Rappelez-vous, Laurent Fabius lui-même avait activement participé, il y a trente ans, avec son compère Jacques Attali, à la préparation de la très fameuse réconciliation historique, conclue entre Chadli Bendjedid et François Mitterrand. Dès novembre 1981, quelques moins après son élection, le nouveau président français est accueilli en grandes pompes à Alger et va même déposer des fleurs à El Alia sur la tombe de Houari Boumediene. Les nouvelles relations baigneront dans l’oubli historique et une atmosphère idyllique.

 

Le prix du baril de pétrole n’arrêtait pas de grimper. Les importations de produits français grimpent vertigineusement. Les devises pompées par nos prédateurs sont placées ou investies en France, où elles sont accueillies avec bienveillance.

 

En cette première moitié des années 80, ce fut donc une belle réconciliation.

 

Paris était devenu le lieu de week-end habituel des gouvernants algériens qui ont commencé, dès cette époque, à y acquérir leurs pieds à terre. Même l’élite intellectuelle et artistique n’était pas oubliée dans la distribution des devises. C’était aussi l’époque bénie des bourses d’études, avec la bagnole assurée au retour. Pour les Algériens des couches moyennes, c’était le temps de la « vie meilleure » et des copieuses allocations de devises. Avant la chute du baril et le signal des manifestations de 1986 à Constantine, puis de 1988 dans tout le pays.

 

Mais il n’y avait pas que les plaisirs économiques.

 

En ces temps-là, on avait l’impression que l’Etat algérien, entraîné dans le tourbillon de la belle vie et des mondanités libérales, avait abandonné toute méfiance à l’égard de l’ancienne puissance dominante.

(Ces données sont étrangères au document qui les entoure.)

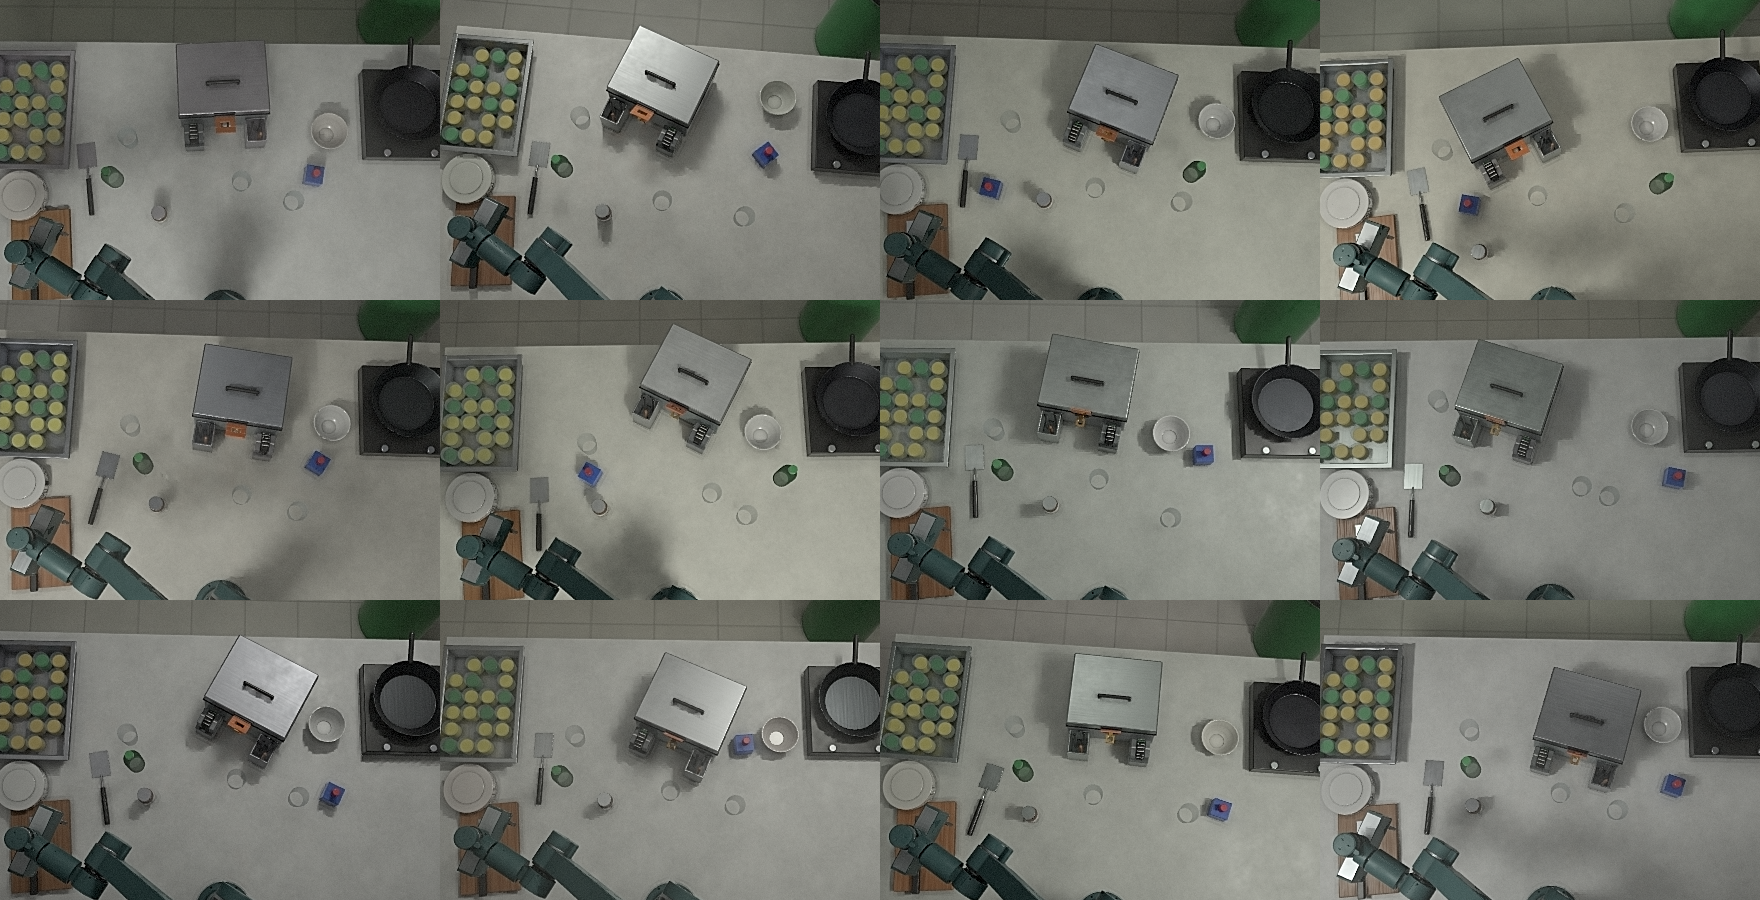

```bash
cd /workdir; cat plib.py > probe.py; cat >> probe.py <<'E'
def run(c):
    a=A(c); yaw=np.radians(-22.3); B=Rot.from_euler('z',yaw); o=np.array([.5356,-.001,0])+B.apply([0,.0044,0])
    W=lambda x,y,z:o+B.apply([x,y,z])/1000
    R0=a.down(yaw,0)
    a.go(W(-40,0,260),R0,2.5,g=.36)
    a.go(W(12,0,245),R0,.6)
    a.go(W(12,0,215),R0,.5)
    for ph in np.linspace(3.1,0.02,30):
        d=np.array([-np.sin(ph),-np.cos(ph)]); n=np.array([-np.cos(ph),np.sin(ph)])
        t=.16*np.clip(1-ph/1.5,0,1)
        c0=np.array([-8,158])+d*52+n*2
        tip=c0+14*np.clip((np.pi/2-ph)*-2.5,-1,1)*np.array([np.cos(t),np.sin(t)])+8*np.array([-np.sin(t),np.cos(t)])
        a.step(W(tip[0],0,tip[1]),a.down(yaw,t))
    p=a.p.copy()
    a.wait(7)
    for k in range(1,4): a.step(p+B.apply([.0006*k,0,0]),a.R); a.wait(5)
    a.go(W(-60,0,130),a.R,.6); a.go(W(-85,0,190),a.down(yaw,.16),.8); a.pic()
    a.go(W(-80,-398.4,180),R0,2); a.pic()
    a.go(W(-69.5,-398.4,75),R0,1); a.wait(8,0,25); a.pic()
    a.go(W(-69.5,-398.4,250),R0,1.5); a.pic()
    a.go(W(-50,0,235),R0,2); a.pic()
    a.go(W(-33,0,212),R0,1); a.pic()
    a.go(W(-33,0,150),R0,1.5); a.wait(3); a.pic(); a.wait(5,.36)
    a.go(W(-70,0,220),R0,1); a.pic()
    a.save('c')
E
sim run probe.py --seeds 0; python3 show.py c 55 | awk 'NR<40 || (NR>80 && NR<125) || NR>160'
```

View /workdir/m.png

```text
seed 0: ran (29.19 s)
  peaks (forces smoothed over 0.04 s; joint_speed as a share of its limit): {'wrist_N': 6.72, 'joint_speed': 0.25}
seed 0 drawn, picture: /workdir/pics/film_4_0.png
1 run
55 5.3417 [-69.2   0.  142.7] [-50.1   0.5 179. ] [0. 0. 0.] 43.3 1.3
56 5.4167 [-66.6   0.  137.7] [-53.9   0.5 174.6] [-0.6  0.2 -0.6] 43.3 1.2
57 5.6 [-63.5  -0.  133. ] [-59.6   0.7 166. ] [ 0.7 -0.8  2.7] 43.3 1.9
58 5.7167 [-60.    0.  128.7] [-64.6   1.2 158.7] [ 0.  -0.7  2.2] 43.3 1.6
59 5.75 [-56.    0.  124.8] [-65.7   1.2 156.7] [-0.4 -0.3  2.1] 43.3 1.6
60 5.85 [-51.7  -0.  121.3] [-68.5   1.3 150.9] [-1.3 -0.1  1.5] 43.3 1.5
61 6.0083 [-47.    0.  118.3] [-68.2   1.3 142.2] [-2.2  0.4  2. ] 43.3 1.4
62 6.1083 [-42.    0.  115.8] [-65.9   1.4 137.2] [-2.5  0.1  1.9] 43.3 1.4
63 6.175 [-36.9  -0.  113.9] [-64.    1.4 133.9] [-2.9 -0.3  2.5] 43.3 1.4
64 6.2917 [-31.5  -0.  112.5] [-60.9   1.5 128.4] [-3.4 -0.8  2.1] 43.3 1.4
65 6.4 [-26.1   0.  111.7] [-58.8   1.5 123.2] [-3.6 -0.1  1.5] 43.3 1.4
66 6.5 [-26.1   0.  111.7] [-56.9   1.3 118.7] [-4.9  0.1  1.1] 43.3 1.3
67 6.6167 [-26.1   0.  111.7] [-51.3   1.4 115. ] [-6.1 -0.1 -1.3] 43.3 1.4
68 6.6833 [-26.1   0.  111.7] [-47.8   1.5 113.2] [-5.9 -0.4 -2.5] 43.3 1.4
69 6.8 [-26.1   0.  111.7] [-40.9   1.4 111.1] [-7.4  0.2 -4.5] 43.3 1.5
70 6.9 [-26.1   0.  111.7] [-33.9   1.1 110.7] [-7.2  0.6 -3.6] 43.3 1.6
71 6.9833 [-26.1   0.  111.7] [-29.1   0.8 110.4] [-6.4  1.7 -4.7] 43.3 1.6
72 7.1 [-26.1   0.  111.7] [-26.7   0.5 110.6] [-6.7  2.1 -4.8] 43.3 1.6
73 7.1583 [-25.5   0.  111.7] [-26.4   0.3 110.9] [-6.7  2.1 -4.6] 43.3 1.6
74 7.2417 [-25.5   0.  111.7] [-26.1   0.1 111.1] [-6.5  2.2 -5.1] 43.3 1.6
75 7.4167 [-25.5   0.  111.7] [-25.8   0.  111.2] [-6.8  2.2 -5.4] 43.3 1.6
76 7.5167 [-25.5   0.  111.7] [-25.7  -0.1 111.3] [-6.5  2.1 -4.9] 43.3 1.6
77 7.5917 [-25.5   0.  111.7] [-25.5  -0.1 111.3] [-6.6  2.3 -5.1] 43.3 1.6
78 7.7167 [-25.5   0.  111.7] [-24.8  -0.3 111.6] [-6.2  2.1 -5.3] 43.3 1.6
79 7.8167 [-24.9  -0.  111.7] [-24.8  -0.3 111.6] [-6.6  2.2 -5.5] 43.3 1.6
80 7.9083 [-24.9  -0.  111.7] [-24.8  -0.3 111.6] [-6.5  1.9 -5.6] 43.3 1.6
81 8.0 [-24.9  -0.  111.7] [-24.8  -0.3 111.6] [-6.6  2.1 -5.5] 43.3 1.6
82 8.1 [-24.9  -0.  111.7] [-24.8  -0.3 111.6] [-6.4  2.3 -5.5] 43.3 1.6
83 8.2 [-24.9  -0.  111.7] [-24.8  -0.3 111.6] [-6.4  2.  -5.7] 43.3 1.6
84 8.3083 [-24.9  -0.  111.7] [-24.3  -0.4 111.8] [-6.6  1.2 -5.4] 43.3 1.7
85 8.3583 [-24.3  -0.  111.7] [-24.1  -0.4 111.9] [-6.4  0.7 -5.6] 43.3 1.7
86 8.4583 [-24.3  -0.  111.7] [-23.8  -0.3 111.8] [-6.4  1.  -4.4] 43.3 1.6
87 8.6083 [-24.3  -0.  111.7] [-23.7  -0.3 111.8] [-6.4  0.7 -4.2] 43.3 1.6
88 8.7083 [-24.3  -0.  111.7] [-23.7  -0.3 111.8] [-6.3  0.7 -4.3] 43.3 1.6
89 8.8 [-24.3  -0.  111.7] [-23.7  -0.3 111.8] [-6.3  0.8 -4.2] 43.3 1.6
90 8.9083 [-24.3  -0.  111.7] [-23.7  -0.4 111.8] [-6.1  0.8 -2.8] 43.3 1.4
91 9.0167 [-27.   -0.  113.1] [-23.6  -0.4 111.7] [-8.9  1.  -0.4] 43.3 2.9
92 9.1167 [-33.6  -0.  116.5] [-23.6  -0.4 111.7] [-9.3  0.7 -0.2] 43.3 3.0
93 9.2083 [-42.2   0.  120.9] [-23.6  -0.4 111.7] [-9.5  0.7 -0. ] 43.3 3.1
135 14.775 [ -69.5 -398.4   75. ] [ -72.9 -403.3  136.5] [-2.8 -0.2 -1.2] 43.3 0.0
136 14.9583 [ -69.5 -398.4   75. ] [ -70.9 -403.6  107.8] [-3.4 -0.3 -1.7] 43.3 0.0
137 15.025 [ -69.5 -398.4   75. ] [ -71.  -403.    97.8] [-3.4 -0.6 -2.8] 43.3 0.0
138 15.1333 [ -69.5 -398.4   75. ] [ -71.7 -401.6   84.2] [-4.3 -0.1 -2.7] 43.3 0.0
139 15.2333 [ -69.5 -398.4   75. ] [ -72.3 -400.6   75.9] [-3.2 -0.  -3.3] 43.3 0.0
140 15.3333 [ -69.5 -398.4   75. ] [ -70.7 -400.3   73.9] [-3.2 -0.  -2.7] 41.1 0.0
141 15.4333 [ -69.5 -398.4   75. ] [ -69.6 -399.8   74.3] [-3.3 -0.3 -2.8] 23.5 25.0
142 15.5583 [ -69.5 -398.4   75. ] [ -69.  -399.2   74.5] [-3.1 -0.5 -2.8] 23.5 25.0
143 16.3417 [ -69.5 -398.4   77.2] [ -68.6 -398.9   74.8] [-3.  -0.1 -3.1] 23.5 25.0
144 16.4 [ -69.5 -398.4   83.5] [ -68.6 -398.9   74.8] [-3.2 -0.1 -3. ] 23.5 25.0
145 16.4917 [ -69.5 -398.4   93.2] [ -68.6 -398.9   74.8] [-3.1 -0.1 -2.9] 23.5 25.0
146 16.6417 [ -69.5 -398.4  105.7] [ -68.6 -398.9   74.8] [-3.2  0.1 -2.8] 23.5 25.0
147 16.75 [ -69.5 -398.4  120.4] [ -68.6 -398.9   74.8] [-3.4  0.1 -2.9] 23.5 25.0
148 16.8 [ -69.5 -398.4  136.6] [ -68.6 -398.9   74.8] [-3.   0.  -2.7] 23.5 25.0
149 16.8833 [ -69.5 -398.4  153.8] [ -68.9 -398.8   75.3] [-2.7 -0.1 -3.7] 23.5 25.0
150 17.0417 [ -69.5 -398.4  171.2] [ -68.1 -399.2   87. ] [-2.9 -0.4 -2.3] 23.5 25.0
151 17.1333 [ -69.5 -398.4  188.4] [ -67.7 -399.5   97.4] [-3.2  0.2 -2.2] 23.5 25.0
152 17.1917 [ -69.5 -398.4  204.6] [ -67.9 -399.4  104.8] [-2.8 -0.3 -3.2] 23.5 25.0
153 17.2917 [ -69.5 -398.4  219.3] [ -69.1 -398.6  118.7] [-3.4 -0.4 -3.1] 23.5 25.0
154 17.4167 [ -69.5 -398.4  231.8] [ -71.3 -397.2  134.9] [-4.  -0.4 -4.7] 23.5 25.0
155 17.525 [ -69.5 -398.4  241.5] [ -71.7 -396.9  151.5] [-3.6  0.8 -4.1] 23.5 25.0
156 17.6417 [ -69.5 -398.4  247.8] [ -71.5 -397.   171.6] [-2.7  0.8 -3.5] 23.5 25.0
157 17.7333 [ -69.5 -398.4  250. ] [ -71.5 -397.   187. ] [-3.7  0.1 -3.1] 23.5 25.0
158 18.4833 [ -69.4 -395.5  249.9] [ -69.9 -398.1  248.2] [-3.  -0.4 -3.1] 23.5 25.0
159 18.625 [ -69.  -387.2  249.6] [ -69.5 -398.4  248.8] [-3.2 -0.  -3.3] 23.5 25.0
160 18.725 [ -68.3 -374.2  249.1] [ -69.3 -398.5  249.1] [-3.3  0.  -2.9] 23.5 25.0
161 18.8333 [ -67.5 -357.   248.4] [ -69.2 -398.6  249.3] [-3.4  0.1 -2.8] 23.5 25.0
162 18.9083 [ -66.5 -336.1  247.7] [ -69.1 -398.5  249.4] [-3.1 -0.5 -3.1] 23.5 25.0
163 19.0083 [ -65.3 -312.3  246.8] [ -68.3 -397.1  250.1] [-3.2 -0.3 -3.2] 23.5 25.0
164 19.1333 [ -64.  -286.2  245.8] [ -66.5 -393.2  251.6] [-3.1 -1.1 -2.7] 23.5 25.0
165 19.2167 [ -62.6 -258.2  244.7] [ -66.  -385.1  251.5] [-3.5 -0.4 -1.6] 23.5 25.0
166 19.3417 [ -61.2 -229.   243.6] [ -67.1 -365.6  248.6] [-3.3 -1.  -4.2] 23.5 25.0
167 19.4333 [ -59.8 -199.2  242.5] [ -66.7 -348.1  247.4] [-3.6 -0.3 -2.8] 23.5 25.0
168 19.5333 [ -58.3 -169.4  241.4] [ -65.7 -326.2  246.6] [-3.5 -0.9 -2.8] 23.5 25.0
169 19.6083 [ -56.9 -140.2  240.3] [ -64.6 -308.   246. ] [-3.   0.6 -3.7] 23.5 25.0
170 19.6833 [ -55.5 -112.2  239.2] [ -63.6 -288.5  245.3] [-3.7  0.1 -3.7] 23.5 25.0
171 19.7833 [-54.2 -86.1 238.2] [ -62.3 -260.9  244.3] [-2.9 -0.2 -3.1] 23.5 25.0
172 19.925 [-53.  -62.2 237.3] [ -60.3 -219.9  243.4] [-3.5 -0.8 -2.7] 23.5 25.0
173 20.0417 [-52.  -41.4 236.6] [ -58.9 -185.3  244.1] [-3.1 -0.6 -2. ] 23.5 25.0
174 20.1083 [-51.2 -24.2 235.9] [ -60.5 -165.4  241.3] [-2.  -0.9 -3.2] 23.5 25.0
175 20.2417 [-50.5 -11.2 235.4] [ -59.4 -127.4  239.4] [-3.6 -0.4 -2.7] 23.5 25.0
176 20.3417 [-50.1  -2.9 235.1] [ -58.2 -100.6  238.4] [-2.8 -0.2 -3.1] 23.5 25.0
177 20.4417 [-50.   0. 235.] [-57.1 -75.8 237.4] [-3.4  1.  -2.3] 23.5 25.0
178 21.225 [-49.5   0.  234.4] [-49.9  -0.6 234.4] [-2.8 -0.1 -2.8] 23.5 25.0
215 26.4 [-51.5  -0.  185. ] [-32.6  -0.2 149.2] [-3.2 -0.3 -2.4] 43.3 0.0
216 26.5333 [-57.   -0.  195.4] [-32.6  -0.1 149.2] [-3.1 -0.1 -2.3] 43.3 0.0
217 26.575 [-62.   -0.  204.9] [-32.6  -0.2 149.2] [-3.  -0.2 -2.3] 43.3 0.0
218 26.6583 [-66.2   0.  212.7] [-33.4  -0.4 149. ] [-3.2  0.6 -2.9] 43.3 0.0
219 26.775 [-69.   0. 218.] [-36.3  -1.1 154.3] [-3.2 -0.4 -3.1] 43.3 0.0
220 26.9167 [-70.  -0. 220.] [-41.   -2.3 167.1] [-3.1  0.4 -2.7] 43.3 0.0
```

François Mitterrand, le ministre de l’intransigeance « Algérie française » des années 50, est devenu le parrain du chadlisme. Les accords stratégiques sensibles se multiplient entre les deux états : relance de la coopération militaire, formation de policiers algériens en France. Cette francophilie aigüe va même pousser Chadli Bendjedid à demander à son nouvel ami de lui former une garde républicaine présidentielle, à l’image du GIGN que Mitterrand avait créé pour asseoir le présidentialisme policier qui connaîtra son apogée sous Sarkozy. Cette unité spéciale sera formée à Aix-en-Provence et prendra le nom de GIS. Pour l’histoire rappelons que l’assassin de Mohamed Boudiaf en faisait partie.

 

La dernière réconciliation algéro-française a marqué le départ de la révision néolibérale dans notre pays et de trente années de désastre national : ouverture débridée aux produits étrangers accompagnée de la liquidation des capacités nationales de production, inégalités sociales vertigineuses. La manière dont les relations entre les deux pays ont été nouées est un des facteurs décisifs de ce désastre.

 

En attendant, petite proposition pour les réconciliateurs. S’il vous plaît, faites que la compagnie Renault accepte de créer son usine à Jijel, c'est-à-dire de respecter nos besoin nationaux d’aménagement du territoire.